Arthur Symons & The Whispering Glasshouse
This botanical history post was featured on The Daily Gardener podcast:
February 28, 1865
Dearest Gardeners,
On this day, the world was given Arthur William Symons (books by this author)—poet, critic, and man of letters—whose pen could turn even the dripping panes of a Victorian glasshouse into objects of romance and intrigue.
Those of us who haunt the hothouse walkways, brushing against the heated breath of orchids and violets, will find in Symons a kindred spirit. For he knew well that beneath glass lies not simply cultivation but concealment—an art as much about society as about soil.
In his tender verses in Lillian, he places the humblest wildwood violet within the artifices of greenhouse life. There, the flowers, cosseted and coaxed, forget the honest kiss of sun and the bracing chatter of wind.
This was a sweet white wildwood violet
I found among the painted slips that grow
Where, under hot-house glass, the flowers forget
How the sun shines, and how the cool winds blow.
What a delicious metaphor, and one not lost upon the discerning eye.
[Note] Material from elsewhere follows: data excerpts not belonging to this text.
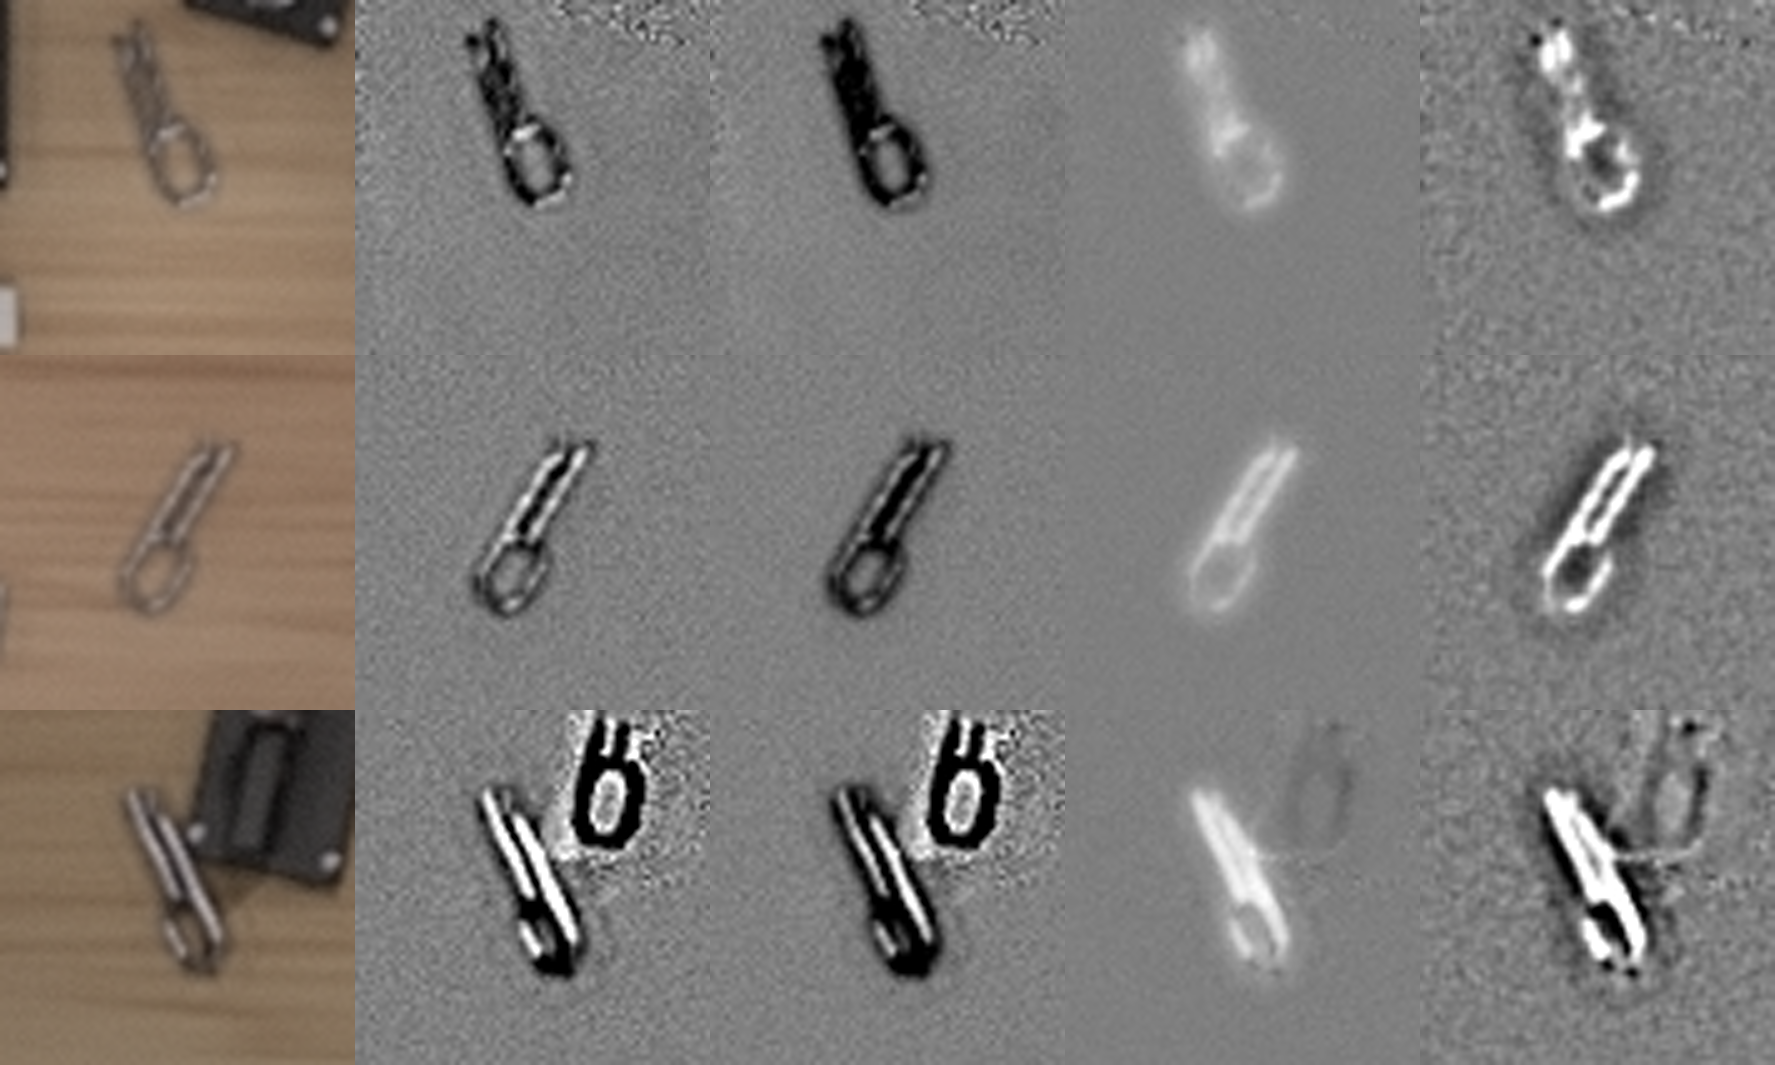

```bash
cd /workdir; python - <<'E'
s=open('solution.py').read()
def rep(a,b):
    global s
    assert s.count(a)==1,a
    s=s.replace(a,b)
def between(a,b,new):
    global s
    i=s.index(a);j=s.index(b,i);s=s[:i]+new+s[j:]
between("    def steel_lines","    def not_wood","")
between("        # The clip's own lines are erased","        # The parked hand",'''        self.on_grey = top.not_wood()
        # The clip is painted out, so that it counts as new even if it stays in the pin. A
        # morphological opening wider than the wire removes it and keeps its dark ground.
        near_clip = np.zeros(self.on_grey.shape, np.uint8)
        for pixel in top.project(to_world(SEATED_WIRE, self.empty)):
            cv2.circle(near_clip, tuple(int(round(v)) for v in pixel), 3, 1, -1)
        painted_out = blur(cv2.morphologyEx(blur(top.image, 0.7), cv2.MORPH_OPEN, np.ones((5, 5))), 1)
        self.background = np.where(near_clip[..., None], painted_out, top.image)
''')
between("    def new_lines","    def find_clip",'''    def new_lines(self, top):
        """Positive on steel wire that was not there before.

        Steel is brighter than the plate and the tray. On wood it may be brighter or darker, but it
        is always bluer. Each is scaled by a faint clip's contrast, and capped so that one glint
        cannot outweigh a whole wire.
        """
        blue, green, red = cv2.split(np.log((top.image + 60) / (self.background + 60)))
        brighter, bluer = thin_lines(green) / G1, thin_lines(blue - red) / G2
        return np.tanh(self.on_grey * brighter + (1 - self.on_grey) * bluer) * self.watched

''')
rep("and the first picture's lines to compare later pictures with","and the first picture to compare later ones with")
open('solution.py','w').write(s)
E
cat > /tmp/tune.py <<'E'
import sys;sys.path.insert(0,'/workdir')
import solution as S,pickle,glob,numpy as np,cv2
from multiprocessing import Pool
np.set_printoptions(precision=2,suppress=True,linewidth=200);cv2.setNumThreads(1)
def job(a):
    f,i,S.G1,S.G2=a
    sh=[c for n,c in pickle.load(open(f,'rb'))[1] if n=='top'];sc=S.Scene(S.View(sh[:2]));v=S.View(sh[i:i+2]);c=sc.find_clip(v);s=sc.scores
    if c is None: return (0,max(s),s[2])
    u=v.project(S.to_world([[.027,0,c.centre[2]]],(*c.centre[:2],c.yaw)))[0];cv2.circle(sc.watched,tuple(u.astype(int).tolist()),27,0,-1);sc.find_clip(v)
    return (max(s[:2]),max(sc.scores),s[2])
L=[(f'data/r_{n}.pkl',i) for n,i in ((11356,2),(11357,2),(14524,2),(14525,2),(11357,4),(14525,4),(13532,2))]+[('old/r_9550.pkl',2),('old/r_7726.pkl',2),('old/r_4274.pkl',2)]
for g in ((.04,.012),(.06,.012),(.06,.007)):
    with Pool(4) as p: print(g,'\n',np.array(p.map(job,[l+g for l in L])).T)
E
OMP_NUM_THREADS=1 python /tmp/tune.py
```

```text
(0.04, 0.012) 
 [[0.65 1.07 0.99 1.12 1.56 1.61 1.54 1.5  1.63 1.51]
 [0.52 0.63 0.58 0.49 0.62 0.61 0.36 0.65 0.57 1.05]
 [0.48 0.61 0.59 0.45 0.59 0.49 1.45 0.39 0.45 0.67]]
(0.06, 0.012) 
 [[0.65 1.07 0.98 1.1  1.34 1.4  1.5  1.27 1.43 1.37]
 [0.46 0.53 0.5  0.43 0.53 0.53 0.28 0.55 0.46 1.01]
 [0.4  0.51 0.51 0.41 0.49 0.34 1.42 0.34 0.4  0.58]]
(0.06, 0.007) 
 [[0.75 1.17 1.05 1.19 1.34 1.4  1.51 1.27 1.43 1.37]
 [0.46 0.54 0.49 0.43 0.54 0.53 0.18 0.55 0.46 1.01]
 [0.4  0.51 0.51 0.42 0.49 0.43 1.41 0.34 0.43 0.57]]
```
Are not hothouses themselves the ballrooms of the garden world?
Orchids, lilies, palms, and violets—all arrayed in gloved perfection, carefully shielded from the rough democracy of the meadow.
How quickly they learn the manners expected of them beneath glass domes and misting jets.
And, dare we whisper, how many a horticulturalist has conducted their own intrigues under the pretext of “checking the boilers” or “rearranging the specimens.”
Yet Symons does not mock; instead, he mourns, gently, for the exile of natural things.
The violet, born of wind-tossed woods, is robbed of its native freedom, much in the way society can sometimes overlay its polish upon an unsuspecting soul. One almost hears Vita Sackville-West mutter in sympathy: a flower is loveliest when it remembers its wildness.
Still, what drama!
Without the glasshouse, would we have such stagecraft for winter blooms—roses in February, violets for Christmas, or flamboyant orchids to shock one’s guests beneath the gaslights of Mayfair?
Thus, dearest readers, let us not dismiss the glasshouse as mere structure, but see it also as theater.
In it, each leaf may posture, each violet may blush, and each gardener may play director to the eternal play between nature and artifice.
And if, like Symons, you pause before a pale blossom pressed against the steamy pane, know you are gazing not just at a flower—but at a small society of secrets, composed under glass.